Simple SummaryAround 20 years ago, genomic profiling of breast carcinomas identified tumor subtypes with clinical implications and opened the door for a better understanding of breast cancer biology. The commercialization of multigene tests had a significant impact on clinical practice, and yet, controversy exists as to which methodology is best to inform the choice of therapy and existing recommendations are inconsistent and often driven by cost-effectiveness. Here we report data from a cohort of breast cancer patients in which pathological and molecular subtyping are directly compared in a clinical setting. The findings show that some patients with genomic low-risk tumors could receive unnecessary systemic therapy if only following the classical clinical parameters, while others could remain under-treated. This study suggests that to design precise treatment regimens for patients with early breast cancer, the conventional clinicopathological classification should be complemented with the robust prognostic information provided by molecular subtyping.Precise prognosis is crucial for selection of adjuvant therapy in breast cancer.
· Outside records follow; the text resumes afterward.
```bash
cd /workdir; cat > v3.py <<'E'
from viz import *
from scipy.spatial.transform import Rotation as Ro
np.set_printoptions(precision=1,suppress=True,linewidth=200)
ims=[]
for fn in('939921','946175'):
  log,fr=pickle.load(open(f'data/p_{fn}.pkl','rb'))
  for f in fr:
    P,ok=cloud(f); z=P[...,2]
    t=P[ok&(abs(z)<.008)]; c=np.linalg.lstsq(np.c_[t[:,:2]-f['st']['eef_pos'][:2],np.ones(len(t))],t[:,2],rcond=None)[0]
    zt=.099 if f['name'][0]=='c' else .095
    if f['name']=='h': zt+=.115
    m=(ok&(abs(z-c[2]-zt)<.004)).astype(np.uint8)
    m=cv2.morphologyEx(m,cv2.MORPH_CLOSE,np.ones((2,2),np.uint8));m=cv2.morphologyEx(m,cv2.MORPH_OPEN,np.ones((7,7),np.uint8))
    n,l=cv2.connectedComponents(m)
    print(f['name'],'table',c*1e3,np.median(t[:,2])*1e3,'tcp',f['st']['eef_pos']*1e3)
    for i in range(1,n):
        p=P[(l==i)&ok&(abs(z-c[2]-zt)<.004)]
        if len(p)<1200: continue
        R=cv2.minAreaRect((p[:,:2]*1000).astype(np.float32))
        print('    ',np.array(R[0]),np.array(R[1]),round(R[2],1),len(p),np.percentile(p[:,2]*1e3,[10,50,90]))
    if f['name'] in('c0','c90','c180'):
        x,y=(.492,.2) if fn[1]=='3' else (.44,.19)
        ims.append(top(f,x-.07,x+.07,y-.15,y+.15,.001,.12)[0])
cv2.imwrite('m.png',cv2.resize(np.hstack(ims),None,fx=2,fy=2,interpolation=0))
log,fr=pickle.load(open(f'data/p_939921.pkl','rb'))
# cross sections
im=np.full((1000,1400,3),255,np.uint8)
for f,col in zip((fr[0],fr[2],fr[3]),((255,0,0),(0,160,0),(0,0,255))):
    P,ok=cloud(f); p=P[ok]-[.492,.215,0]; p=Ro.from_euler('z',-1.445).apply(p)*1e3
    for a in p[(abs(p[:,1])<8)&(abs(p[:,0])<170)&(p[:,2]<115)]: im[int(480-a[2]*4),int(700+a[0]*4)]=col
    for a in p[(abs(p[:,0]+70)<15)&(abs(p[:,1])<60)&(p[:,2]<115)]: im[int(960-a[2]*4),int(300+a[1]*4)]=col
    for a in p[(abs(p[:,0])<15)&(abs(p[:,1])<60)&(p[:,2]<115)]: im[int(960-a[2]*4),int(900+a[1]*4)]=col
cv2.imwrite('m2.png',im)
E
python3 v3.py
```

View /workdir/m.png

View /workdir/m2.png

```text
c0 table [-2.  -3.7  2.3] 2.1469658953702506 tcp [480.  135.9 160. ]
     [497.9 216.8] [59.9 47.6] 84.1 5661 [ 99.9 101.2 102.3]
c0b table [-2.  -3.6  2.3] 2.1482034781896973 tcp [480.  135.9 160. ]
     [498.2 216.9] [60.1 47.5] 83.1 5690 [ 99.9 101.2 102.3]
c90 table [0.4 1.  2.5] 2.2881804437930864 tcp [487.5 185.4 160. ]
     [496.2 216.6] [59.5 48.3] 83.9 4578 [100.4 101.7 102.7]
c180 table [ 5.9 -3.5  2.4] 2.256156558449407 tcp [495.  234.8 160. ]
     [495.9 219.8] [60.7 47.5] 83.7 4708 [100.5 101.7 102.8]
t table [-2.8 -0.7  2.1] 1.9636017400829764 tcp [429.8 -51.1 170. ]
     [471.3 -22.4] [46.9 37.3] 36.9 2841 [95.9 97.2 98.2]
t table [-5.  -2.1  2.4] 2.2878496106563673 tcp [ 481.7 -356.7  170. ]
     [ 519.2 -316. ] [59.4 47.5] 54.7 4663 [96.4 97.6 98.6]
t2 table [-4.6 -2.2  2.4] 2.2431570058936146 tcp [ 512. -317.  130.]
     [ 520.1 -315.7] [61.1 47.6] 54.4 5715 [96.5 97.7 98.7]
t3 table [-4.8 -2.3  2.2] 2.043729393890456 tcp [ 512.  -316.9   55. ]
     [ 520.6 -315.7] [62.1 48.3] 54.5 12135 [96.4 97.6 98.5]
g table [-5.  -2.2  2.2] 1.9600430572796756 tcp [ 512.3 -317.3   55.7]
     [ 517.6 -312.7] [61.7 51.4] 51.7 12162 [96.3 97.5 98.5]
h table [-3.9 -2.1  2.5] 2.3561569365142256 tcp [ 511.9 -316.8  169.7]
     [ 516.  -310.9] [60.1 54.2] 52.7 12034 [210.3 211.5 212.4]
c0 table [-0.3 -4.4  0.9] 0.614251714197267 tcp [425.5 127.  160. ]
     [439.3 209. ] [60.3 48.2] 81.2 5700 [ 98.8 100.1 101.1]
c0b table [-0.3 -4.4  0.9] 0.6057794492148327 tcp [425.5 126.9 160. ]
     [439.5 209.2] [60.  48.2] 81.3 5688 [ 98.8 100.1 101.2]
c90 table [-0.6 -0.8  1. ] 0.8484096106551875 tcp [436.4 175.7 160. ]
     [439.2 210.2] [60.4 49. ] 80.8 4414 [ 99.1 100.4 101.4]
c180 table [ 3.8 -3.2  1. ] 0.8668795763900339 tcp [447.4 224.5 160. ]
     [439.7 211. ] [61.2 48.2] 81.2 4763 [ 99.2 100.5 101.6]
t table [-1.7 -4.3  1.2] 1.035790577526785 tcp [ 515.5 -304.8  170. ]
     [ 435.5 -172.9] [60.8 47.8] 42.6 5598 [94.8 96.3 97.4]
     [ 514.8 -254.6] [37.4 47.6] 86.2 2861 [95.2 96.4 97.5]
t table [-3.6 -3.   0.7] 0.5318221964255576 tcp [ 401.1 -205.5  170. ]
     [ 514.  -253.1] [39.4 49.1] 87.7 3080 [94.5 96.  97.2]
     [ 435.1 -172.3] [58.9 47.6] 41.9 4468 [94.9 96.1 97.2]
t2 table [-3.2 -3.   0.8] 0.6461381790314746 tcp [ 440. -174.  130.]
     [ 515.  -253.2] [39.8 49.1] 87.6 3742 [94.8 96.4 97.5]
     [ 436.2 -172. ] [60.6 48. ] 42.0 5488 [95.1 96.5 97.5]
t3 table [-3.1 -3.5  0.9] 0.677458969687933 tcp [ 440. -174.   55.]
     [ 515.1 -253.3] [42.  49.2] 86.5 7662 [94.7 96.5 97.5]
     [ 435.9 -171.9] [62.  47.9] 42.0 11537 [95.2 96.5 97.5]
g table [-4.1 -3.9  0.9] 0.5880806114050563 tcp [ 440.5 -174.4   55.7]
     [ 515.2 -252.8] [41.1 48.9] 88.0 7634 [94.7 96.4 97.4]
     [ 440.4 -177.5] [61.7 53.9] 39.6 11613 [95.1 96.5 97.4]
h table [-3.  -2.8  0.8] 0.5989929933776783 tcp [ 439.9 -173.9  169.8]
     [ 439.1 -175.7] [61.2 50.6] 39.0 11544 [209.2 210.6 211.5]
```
Molecular subtyping is increasingly used to complement immunohistochemical and pathological classification and to predict recurrence. This study compares both outcomes in a clinical setting. Molecular subtyping (MammaPrint®, TargetPrint®, and BluePrint®) and pathological classification data were compared in a cohort of 143 breast cancer patients. High risk clinical factors were defined by a value of the proliferation factor Ki67 equal or higher than 14% and/or high histological grade. The results from molecular classification were considered as reference. Core needle biopsies were found to be comparable to surgery samples for molecular classification. Discrepancies were found between molecular and pathological subtyping of the samples, including misclassification of HER2-positive tumors and the identification of a significant percentage of genomic high risk T1N0 tumors. In addition, 20% of clinical low-risk tumors showed genomic high risk, while clinical high-risk samples included 42% of cases with genomic low risk. According to pathological subtyping, a considerable number of breast cancer patients would not receive the appropriate systemic therapy. Our findings support the need to determine the molecular subtype of invasive breast tumors to improve breast cancer management.